Personal information
- Full name: Juan Carlos Pérez López
- Date of birth: 14 February 1945
- Place of birth: Santander, Spain
- Date of death: 16 January 2012 (aged 66)
- Place of death: Santander, Spain
- Height: 1.74 m (5 ft 9 in)
- Position(s): Midfielder

Youth career
- Toluca

Senior career*
- Years: Team / Apps / (Gls)
- 1964–1966: Rayo Cantabria
- 1965–1966: → Gimnástica (loan)
- 1966–1968: Racing Santander / 34 / (3)
- 1968–1975: Barcelona / 163 / (17)
- 1975–1978: Racing Santander / 75 / (5)
- Total:  / 272 / (25)

International career
- 1973–1974: Spain / 2 / (0)

= Juan Carlos (footballer, born 1945) =

Spanish footballer

Juan Carlos Pérez López (14 February 1945 – 16 January 2012), known as Juan Carlos, was a Spanish footballer who played as a midfielder.

His 14-year professional career was closely associated with Racing de Santander and Barcelona, having captained both clubs and appeared in 238 La Liga games over the course of ten seasons (22 goals scored).

==Club career==
Born in Santander, Cantabria, Juan Carlos started his professional career with local Racing de Santander after being promoted from its reserve side, Rayo Cantabria, in early 1966. He played two full seasons with the team, being relegated from Segunda División in 1968.

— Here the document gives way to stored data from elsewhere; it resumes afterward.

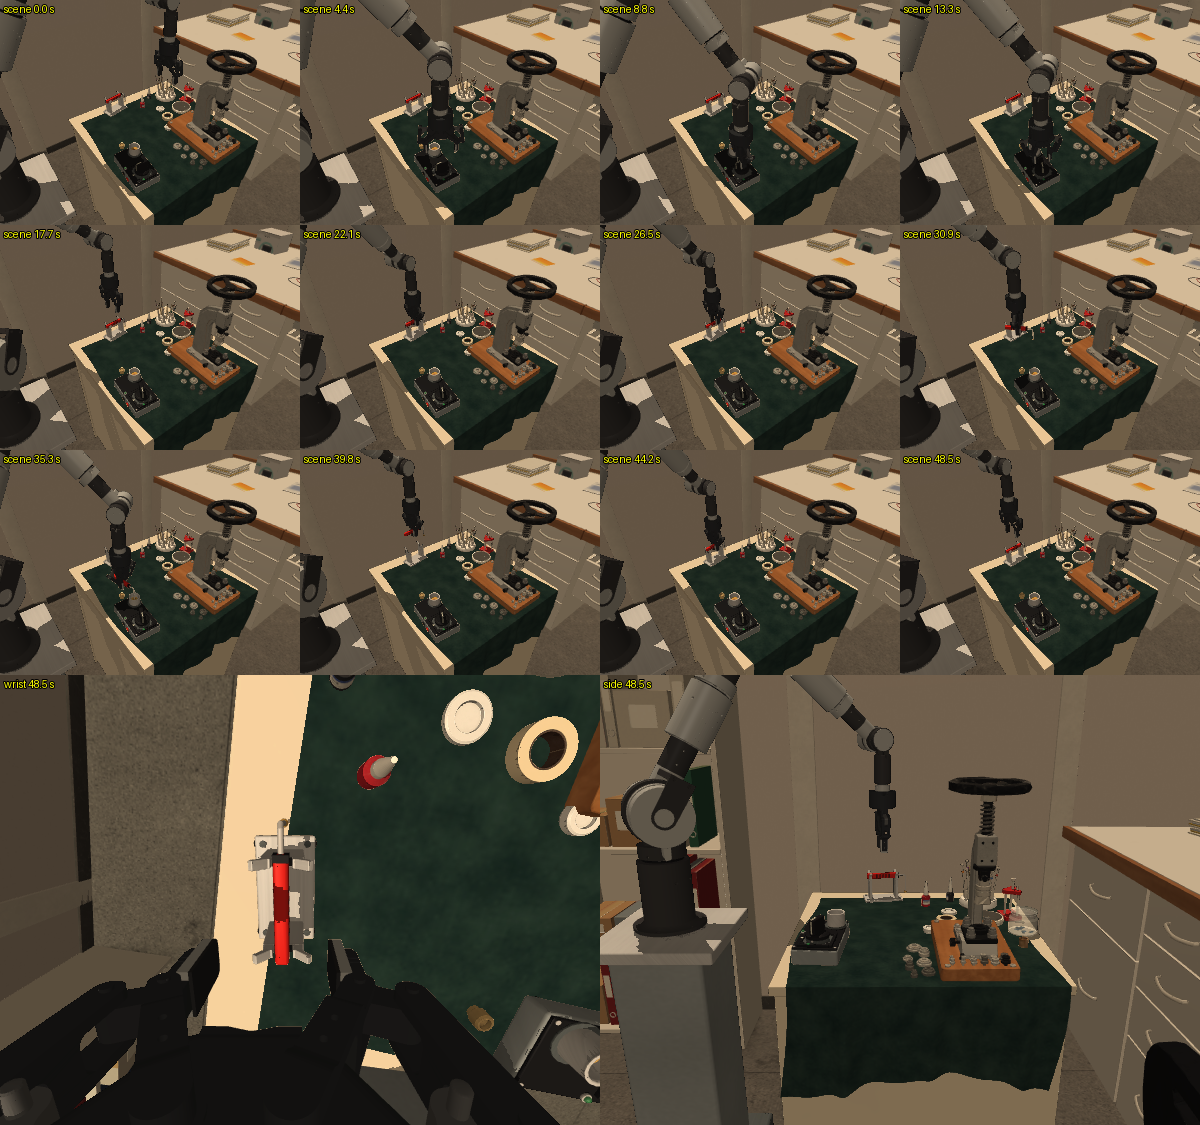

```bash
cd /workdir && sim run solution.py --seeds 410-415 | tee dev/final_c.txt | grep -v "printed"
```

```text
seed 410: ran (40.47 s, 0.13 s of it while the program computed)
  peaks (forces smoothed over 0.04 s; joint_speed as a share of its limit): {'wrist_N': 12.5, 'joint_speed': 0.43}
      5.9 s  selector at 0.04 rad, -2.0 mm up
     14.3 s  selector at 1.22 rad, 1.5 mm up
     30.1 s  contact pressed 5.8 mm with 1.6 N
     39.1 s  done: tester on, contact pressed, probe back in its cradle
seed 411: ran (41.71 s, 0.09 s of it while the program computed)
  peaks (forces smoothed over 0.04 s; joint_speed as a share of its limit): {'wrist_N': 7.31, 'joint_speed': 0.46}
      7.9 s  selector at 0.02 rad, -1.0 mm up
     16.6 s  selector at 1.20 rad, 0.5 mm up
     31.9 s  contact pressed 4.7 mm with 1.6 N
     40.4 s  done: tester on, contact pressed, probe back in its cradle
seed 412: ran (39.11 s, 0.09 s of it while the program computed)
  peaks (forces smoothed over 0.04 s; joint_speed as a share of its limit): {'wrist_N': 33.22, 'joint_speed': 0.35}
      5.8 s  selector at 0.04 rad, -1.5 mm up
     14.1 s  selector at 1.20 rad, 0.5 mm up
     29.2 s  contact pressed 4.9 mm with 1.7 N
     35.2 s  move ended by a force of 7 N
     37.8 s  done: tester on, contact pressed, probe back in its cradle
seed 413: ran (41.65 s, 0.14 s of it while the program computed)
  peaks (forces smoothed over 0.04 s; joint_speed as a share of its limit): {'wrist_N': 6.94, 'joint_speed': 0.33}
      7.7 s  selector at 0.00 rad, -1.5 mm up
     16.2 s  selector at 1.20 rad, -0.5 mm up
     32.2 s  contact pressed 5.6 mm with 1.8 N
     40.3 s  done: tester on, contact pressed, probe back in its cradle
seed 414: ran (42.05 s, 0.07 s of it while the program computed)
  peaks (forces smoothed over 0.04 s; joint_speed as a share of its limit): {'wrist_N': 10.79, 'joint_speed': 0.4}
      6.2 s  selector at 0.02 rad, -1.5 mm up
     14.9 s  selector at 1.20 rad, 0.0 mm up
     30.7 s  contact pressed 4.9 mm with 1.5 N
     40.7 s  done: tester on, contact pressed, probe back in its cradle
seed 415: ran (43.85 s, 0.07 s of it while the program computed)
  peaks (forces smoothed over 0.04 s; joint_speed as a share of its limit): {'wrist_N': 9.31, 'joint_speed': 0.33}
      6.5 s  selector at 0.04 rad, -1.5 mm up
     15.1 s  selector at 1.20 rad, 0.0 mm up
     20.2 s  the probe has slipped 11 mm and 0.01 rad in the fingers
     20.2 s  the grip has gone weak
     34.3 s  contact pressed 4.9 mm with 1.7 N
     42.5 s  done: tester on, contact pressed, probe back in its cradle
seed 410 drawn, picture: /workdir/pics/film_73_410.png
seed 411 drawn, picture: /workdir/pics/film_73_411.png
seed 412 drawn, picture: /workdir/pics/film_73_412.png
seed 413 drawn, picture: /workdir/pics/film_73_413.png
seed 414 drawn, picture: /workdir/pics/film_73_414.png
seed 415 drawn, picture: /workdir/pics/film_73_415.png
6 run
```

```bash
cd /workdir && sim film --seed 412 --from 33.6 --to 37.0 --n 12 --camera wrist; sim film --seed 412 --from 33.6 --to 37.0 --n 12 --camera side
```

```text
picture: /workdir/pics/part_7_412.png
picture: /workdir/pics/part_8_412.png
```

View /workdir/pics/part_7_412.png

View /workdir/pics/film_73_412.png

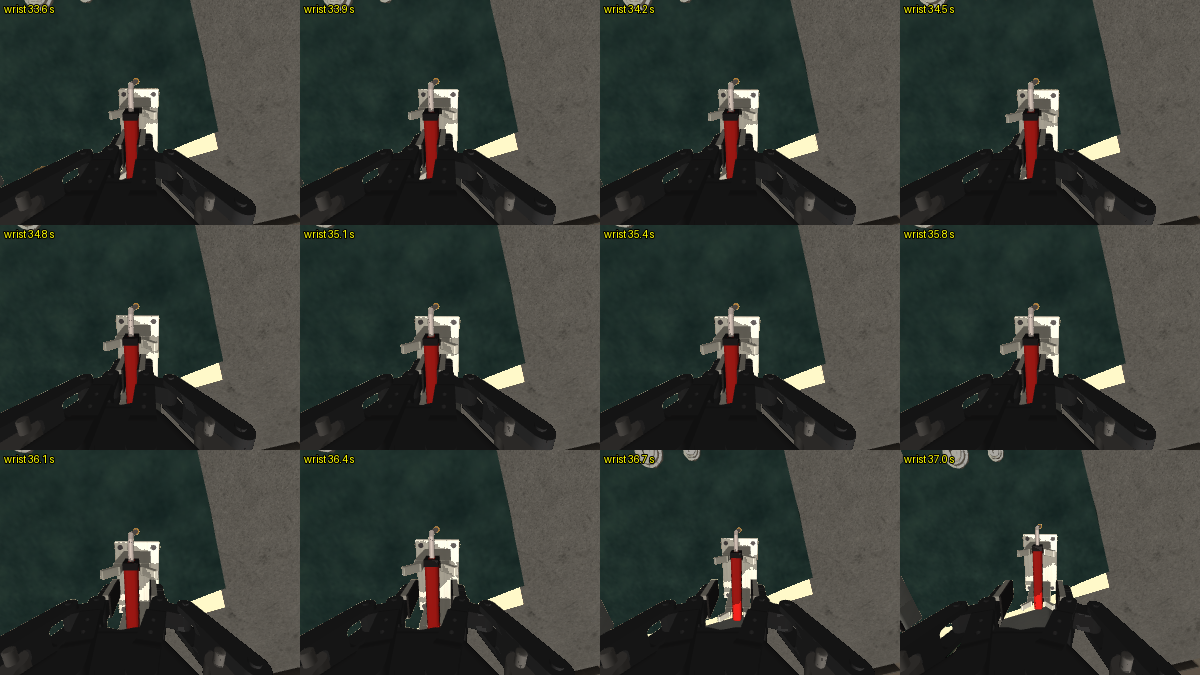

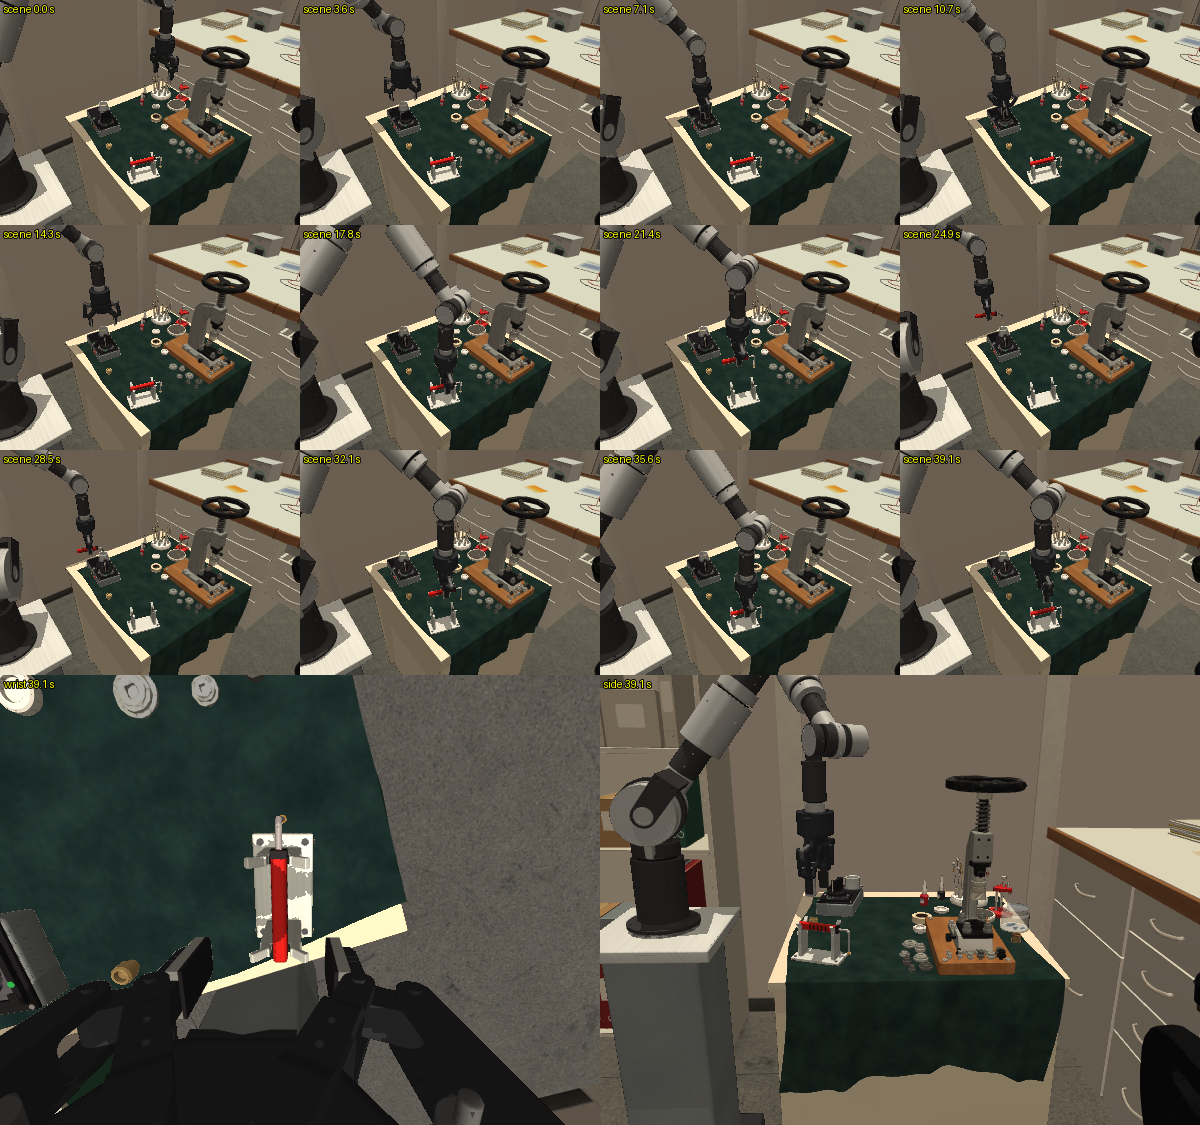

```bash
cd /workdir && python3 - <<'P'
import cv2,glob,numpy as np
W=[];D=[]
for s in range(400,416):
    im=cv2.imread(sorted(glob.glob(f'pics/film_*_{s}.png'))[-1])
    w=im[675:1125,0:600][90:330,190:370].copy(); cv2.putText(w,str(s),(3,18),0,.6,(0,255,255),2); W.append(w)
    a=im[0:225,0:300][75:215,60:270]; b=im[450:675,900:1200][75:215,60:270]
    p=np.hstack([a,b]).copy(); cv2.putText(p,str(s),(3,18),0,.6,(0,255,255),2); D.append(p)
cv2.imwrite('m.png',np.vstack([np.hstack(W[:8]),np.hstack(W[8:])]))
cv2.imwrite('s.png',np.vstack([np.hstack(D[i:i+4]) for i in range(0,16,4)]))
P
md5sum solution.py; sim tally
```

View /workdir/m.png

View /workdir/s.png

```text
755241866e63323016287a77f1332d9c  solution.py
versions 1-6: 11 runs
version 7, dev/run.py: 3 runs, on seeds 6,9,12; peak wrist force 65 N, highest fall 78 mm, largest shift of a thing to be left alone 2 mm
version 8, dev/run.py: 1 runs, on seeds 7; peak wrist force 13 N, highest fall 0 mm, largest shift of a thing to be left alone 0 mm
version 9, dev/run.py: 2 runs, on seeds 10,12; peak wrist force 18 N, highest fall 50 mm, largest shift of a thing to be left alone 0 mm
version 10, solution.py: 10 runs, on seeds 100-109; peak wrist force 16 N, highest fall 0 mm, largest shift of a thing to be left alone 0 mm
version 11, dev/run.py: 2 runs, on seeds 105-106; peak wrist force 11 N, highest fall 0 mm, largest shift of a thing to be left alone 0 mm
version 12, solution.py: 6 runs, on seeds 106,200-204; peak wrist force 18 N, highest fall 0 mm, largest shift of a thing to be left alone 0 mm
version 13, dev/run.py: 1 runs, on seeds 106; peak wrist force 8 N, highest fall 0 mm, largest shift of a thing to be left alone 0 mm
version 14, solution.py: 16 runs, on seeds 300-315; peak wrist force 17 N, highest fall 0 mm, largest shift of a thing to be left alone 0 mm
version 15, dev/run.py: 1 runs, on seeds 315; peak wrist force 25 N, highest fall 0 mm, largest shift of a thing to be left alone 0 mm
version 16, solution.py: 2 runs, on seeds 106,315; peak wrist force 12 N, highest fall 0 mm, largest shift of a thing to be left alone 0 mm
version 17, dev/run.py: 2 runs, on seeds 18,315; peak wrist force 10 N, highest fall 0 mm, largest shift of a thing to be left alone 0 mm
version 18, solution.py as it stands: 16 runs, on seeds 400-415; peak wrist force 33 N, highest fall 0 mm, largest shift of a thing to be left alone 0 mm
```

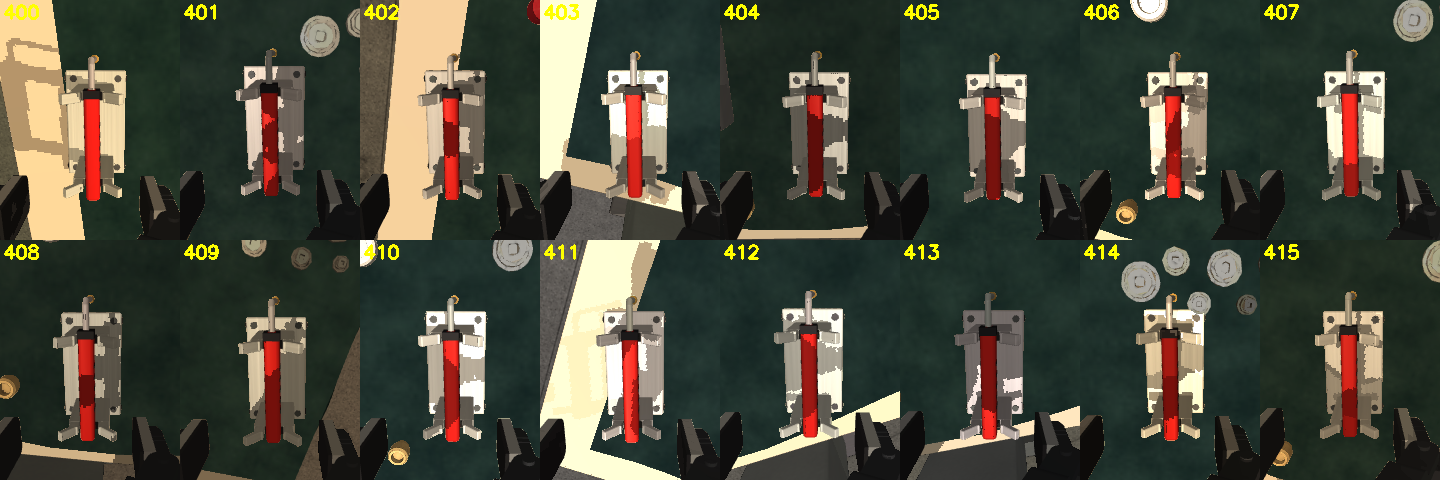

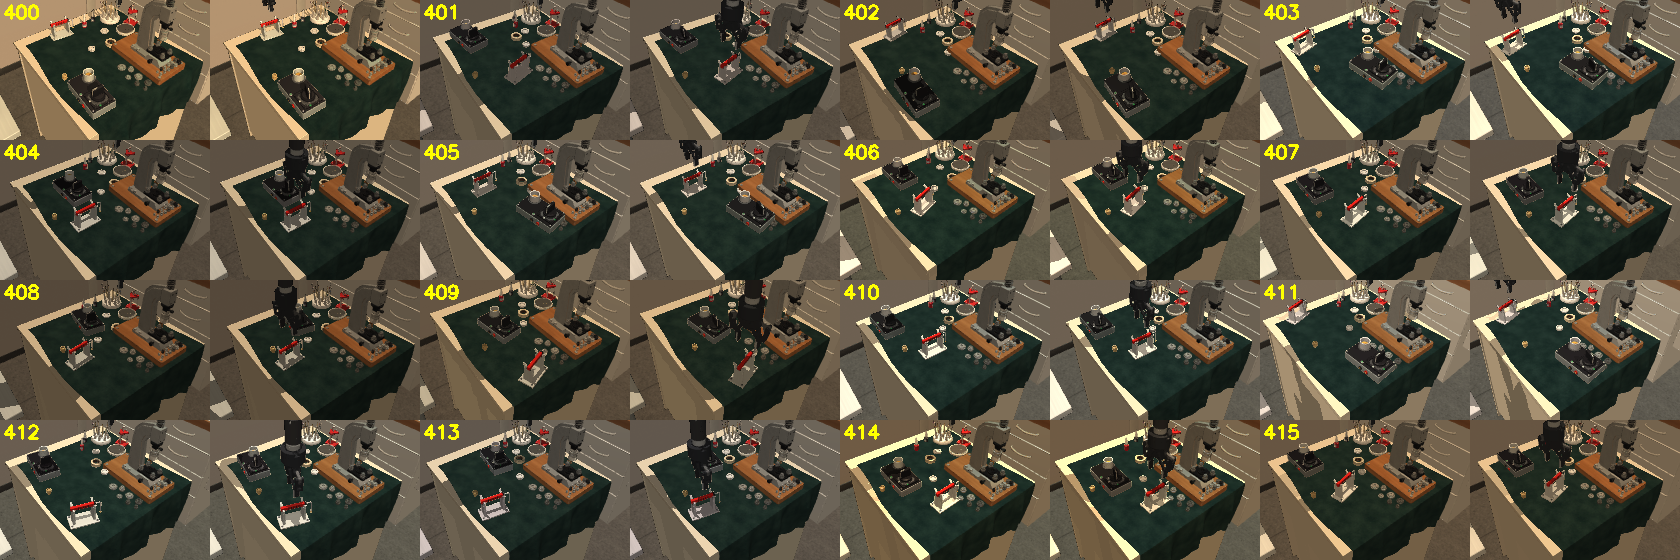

In the following off-season, Juan Carlos signed with La Liga powerhouse FC Barcelona, making his debut in the competition on 24 November 1968 in a 1–0 home win against RCD Español. He only totalled 19 league appearances in his first two campaigns (four goals), mainly due to injuries.

Subsequently, Juan Carlos became a first-team regular, also managing to be captain of a team which also included Johan Cruyff, Johan Neeskens and Carles Rexach. In 1973–74 he won the national championship – his second major trophy with the Catalans – contributing a career-best seven goals in 34 games, including the fourth in a 5–0 win at the Santiago Bernabéu Stadium over Real Madrid.

In the 1975 summer, Juan Carlos returned to his previous club, now in the top division, playing a further three seasons. On 7 May 1978 he appeared in his last game, scoring in a 1–0 win against Sporting de Gijón which certified Racing's permanence in the competition.

==International career==
Juan Carlos earned two caps for Spain, over a three-month period. His debut arrived on 24 November 1973 in a friendly with West Germany, playing 45 minutes in the 1–2 loss in Stuttgart.

==Death==
Juan Carlos died on 16 January 2012 at the age of 66, in his hometown of Santander, after a long battle with illness.